Here's the link to the Fresh Horseradish Sauce, also appeared in the November 2008 issue of Sunset: http://www.myrecipes.com/recipe/fresh-horseradish-sauce-10000001860168/
Salt- and Herb-Crusted Prime Rib with Fresh Horseradish Sauce
Photo: James Baigrie; Styling: Karen Shinto
More From Sunset
Resting: 1 Hour, 30 Minutes
Amount per serving
- Calories: 427
- Calories from fat: 53%
- Protein: 47g
- Fat: 25g
- Saturated fat: 9g
- Carbohydrate: 1.7g
- Fiber: 9g
- Sodium: 859mg
- Cholesterol: 136mg
- 1 four-rib beef rib roast (about 8 lbs.), fat trimmed to 1/4 in.*, or 1 boned, tied beef cross rib (chuck) roast (4 to 6 lbs.)
- 8 garlic cloves, slivered lengthwise
- 1/2 cup extra-virgin olive oil
- 1/4 cup chopped fresh rosemary leaves or 2 tbsp. dried
- 1/4 cup chopped fresh thyme leaves or 2 tbsp. dried
- 3 tablespoons freshly cracked black pepper
- 1 cup coarse sea salt
- Fresh Horseradish Sauce (see link in step 5 below)

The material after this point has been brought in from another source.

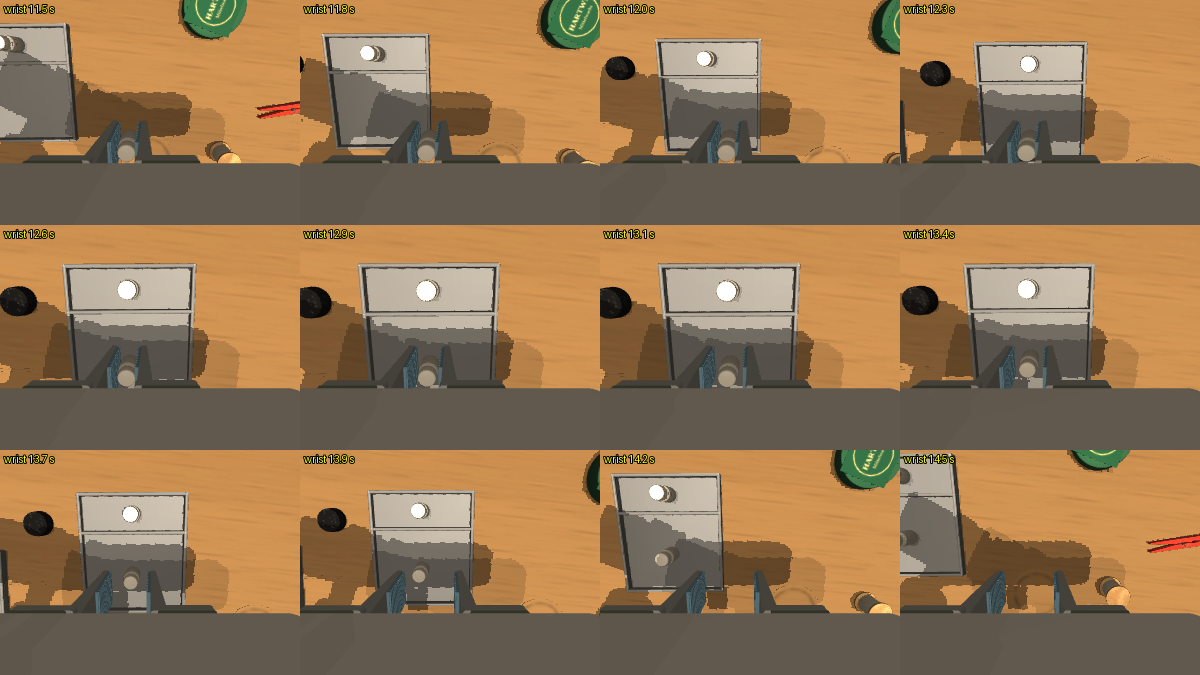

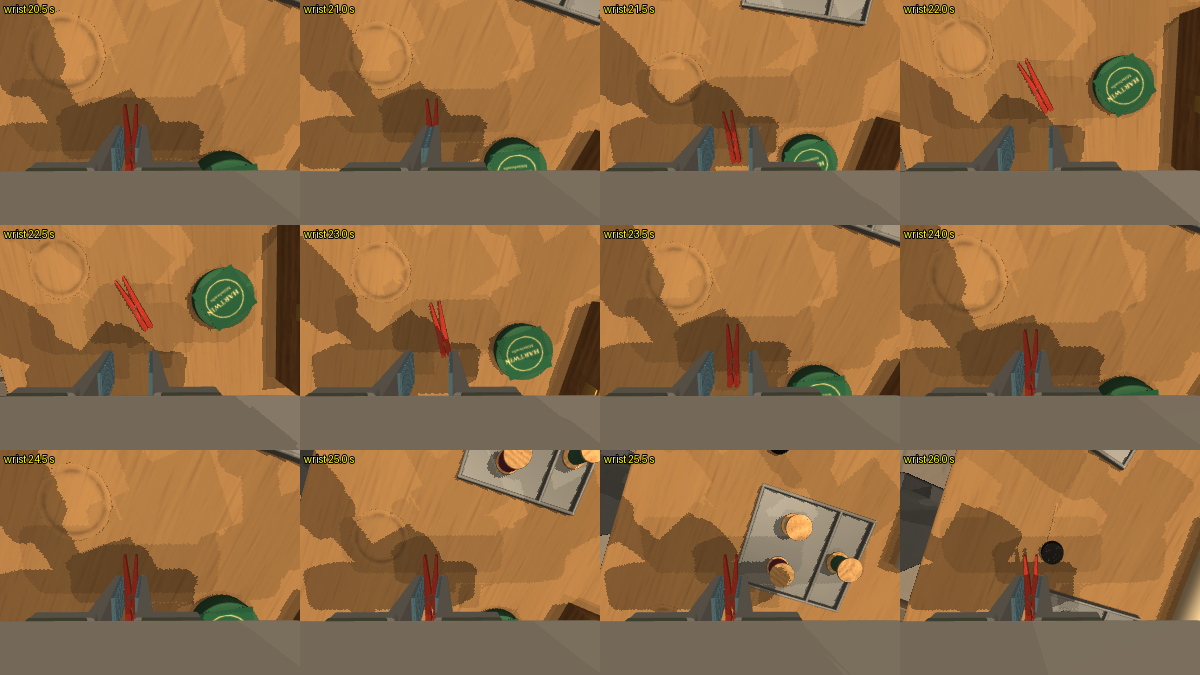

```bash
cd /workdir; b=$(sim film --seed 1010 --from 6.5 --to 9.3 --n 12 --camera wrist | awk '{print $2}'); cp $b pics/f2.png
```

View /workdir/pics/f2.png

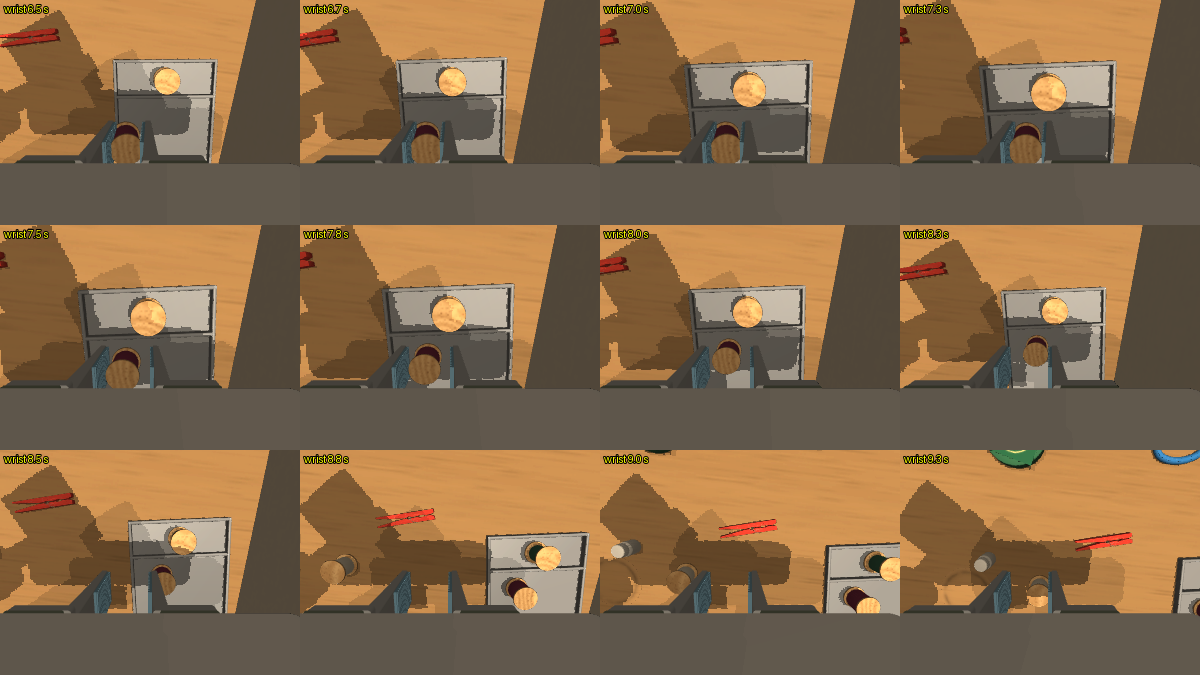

- 1. Rinse roast and pat dry. With a small, sharp knife, make small slits all over the meat, and insert a piece of garlic in each.
- 2. In a small bowl, combine olive oil, herbs, and pepper. Rub mixture all over meat, wrap airtight, and chill overnight.
- 3. Remove beef from refrigerator 1 hour before roasting. Preheat oven to 450°. Set roast, fatty side up, in a roasting pan. In a small bowl, mix salt with 2 tbsp. cold water to moisten. Press mixture over the fatty side and the ends of meat.
- 4. Roast for 25 minutes, then lower oven temperature to 350°. Continue roasting until a thermometer inserted into the center of thickest part of meat reaches 125° for rare (or 130° for medium-rare; the ends will be more done), 1 1/2 to 2 hours longer. Let rest in a warm place 30 to 40 minutes.
- 5. Scrape as much salt off roast as you can. Cut string holding meat and bones together. Transfer roast to a cutting board, cut into 1/3- to 1/2-in.-thick slices, and arrange on a platter. Cut between bones and add them to platter. Serve with Fresh Horseradish Sauce.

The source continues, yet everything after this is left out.